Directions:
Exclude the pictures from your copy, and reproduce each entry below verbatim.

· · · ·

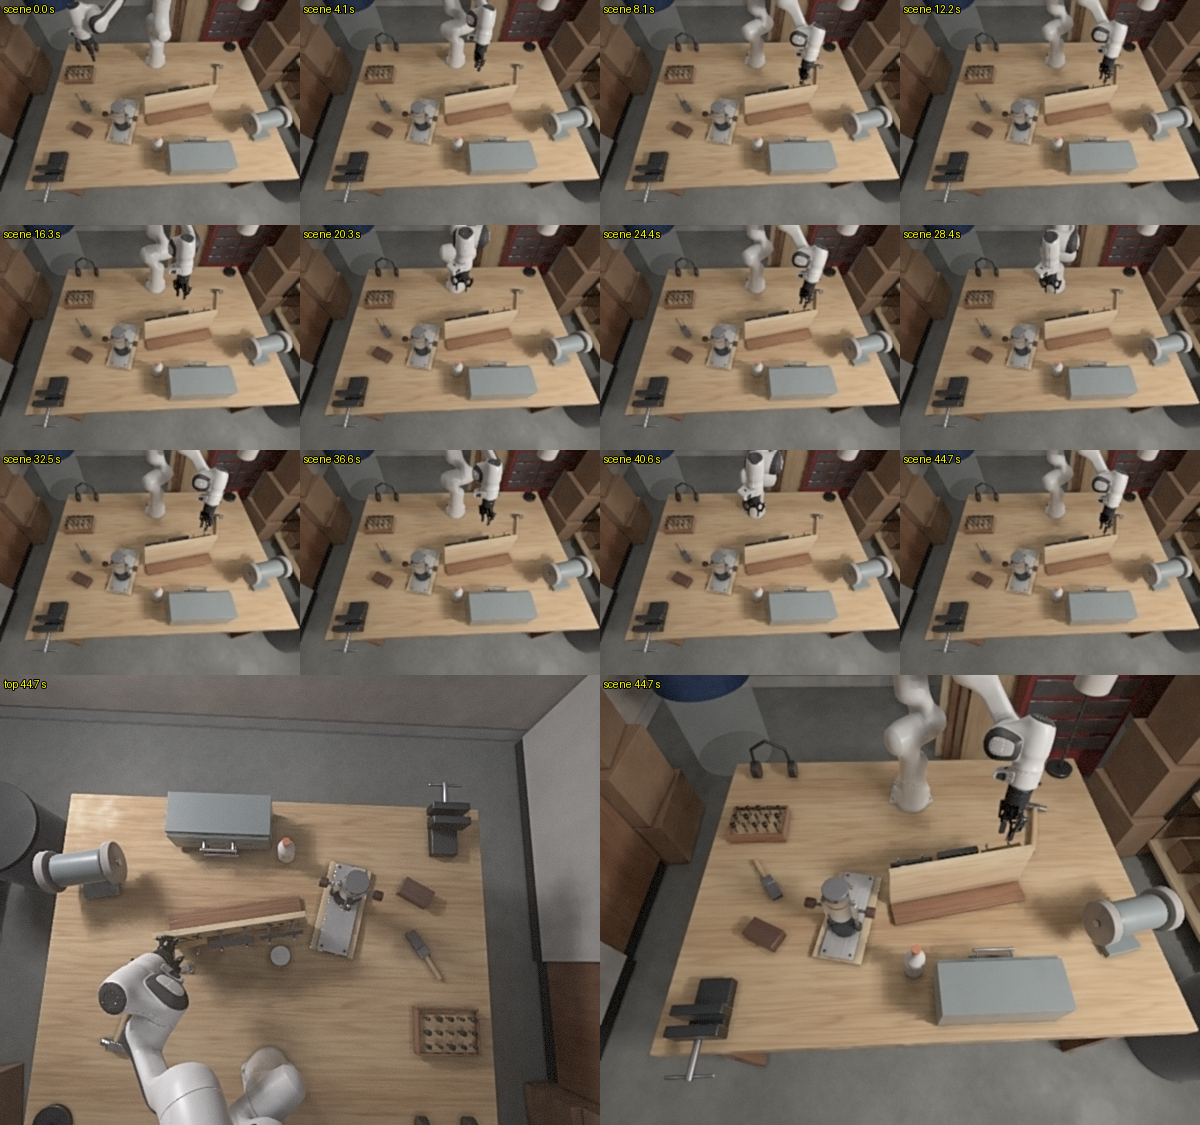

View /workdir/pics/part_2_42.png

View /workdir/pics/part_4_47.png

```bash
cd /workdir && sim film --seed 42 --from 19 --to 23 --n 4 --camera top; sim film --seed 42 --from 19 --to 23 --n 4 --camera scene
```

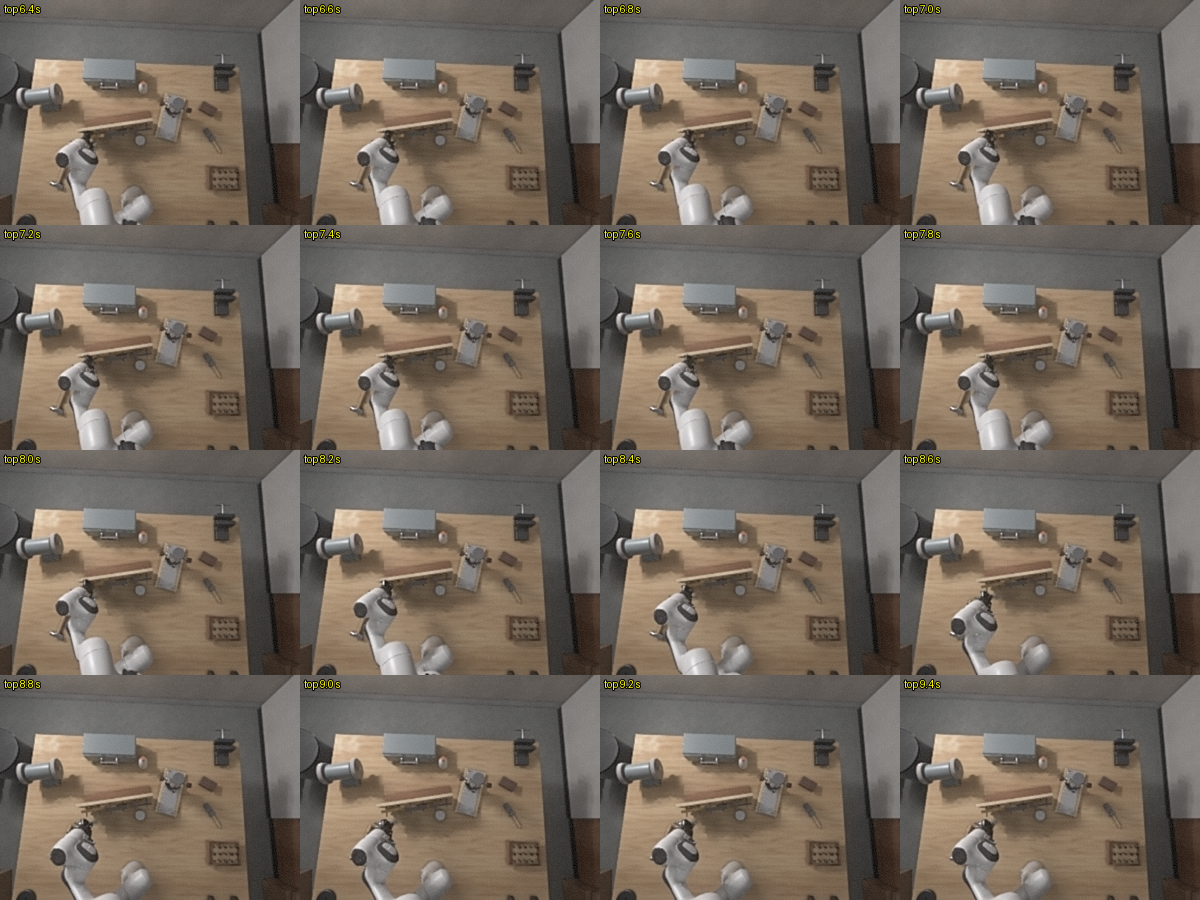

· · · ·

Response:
View /workdir/pics/part_2_42.png

View /workdir/pics/part_4_47.png

```bash
cd /workdir && sim film --seed 42 --from 19 --to 23 --n 4 --camera top; sim film --seed 42 --from 19 --to 23 --n 4 --camera scene
```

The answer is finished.